Il serait reproché à toutes les personnes inculpées d’avoir espionné dans le passé de hautes personnalités russes dont Dimitri Medvedev, le vice-Premier ministre Arkady Dvorkovich, des fonctionnaires de l’administration présidentielle, de la Défense et de l’agence Roskomnadzor chargée de la censure. Elles auraient utilisé l’intermédiaire d’un groupe de hackers bien connu appelé « Shaltai-Boltai » ou « Anonymous International ».
Plus précisément, le colonel Sergei Mikhalov aurait été l’officier-traitant (OT) en charge au sein du FSB-CSI de la pénétration de Shaltai-Boltai.
Les deux officiers de renseignement russes auraient été placés sous surveillance depuis septembre 2016 quand le FBI a accusé la société King Servers, propriété de Vladimir Fomenko[4] (27 ans), d’avoir hébergé des hackers qui ont mené des cyberattaques contre les systèmes électoraux des Etats d’Arizona et de l’Illinois. Le président Barack Obama avait nommément désigné le FSB et le GRU (le renseignement militaire dont on se demande encore ce qu’il vient faire dans cette affaire) et neuf membres de ces organismes comme responsables de ces attaques informatiques qui auraient transité par King Servers.

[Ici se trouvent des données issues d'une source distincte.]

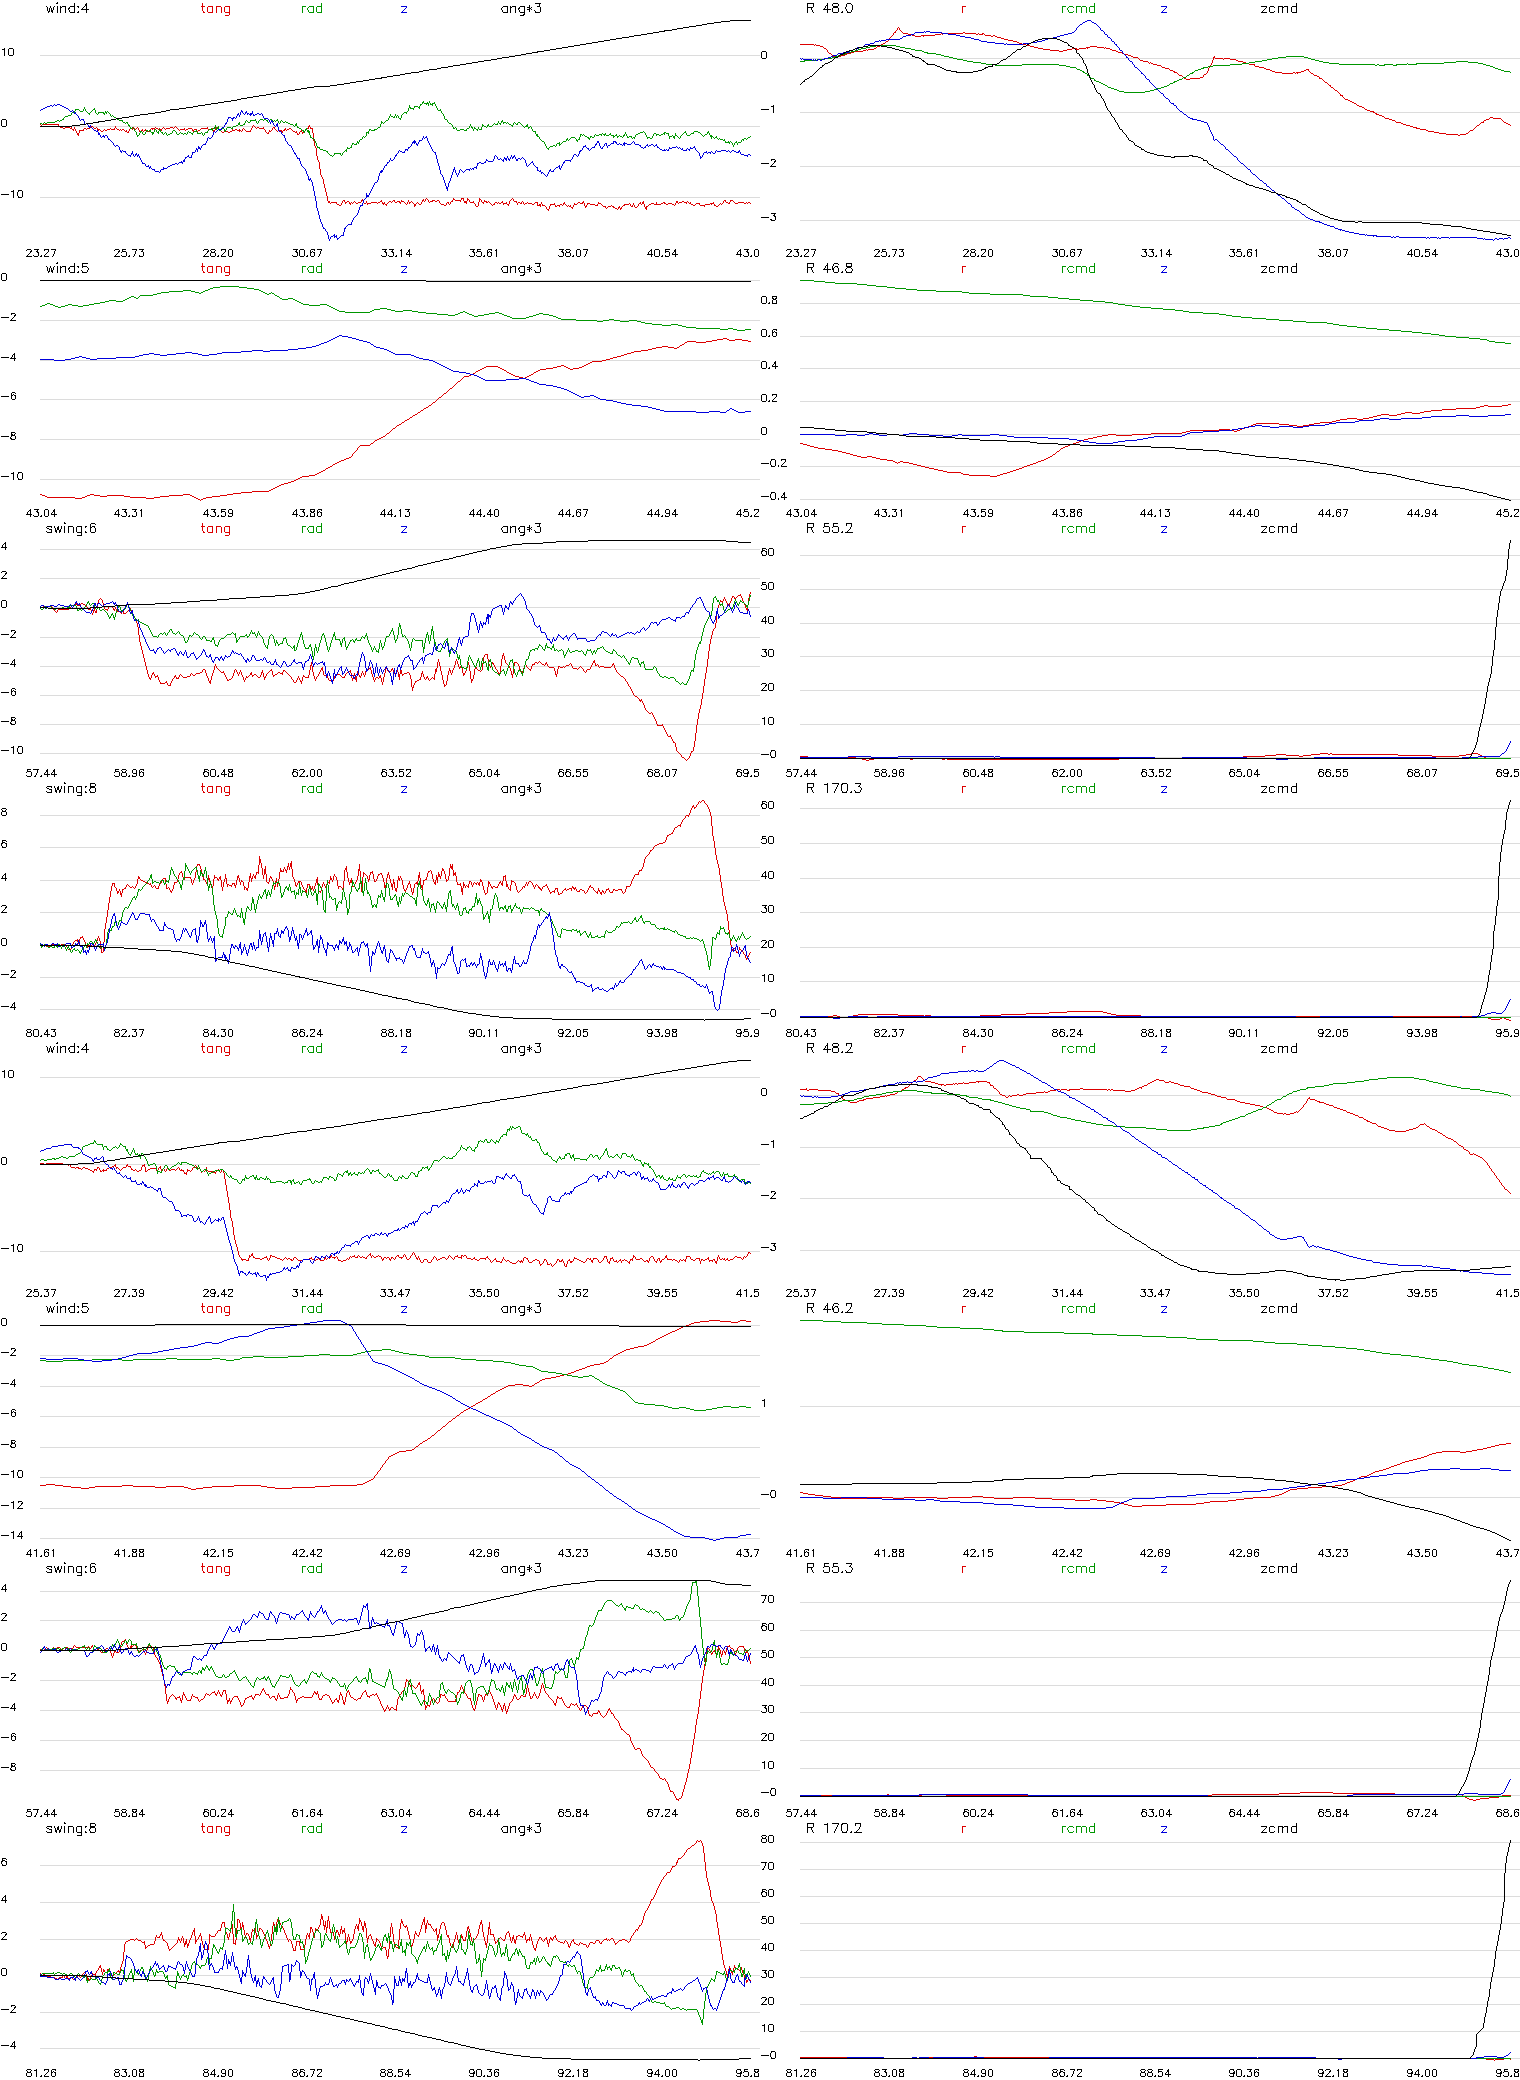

Plus grave pour Moscou, Mikhalov serait soupçonné avoir fourni des informations à la CIA ce qui expliquerait les « certitudes » de la centrale américaine sur les attaques informatiques russes. C’est sur cette base[5] que 35 diplomates russes et leurs familles ont été expulsés des États-Unis fin décembre 2016. Pour des hommes de l’Art, si d’aventure Mikhalov a été recruté par le CIA – ce qui est loin d’être impossible -, il est aussi possible qu’il ait abreuvé son officier-traitant américain d’informations croustillantes non vérifiées mais généralement très rémunératrices… Ce ne serait pas la première fois que la CIA se serait auto-intoxiquée en demandant à une source haut placée des renseignements qu’elle souhaitait recevoir.
Suite à ces arrestations, Andrei Gerasimov, le directeur du FSB-CSI devrait vraisemblablement faire valoir ses droits à la retraite courant janvier 2017. Là aussi, tout est normal, en tant que chef hiérarchique, il est responsable de ses subordonnés.
Toutes les hypothèses sont aujourd’hui ouvertes mais il est aussi possible que cette affaire soit le résultat d’une guerre interne au FSB qui opposait le FSB-CSI au Centre de la sécurité des communications[6] (CSC) chargée de la cryptographie, et, cela pourrait être ironique, de la surveillance des systèmes de votes électroniques en Russie.
Il n’en reste pas moins que le FSB comme toute la communauté du renseignement russe, est en pleine reconfiguration et le président Poutine doit être particulièrement attentif à la suite de son évolution[7].
[1] Certains observateurs pensent que Sechin est l’« éminence grise » du Kremlin. Considéré comme un « dur », il est frappé par les sanctions américaines et européennes depuis 2014 en raison de l’attitude de Moscou dans la crise ukrainienne.
[2] Son arrestation aurait eu lieu lors d’une réunion de hauts responsables du FSB à laquelle il participait à la Loubianka. Il aurait été entravé, la tête recouverte d’un sac et emmené manu militari vers la prison Lefortovo. Un « exemple » pour les candidats à la défection.
[3] FSB-CSI ou Unité 64829.
[4] Fomenko n’est pas un inconnu. Il aurait entretenu des liens avec Pavel Vroblewski, propriétaire de la société ChronoPay qui aurait été convaincu de malversations contre des firmes russes en 2013 pour lesquelles il a été condamné à deux ans et demi de prison. Il a été libéré en 2014.
[5] Mais pas seulement. Washington a aussi mis en avant des harcèlements dont seraient victimes ses propres diplomates en poste en Russie.
[6] Egalement dénommé Unité 43753
[7] Cf. Note d’actualité n°455, « Russie : retour du KGB ? », www.cf2r.org, octobre 2016.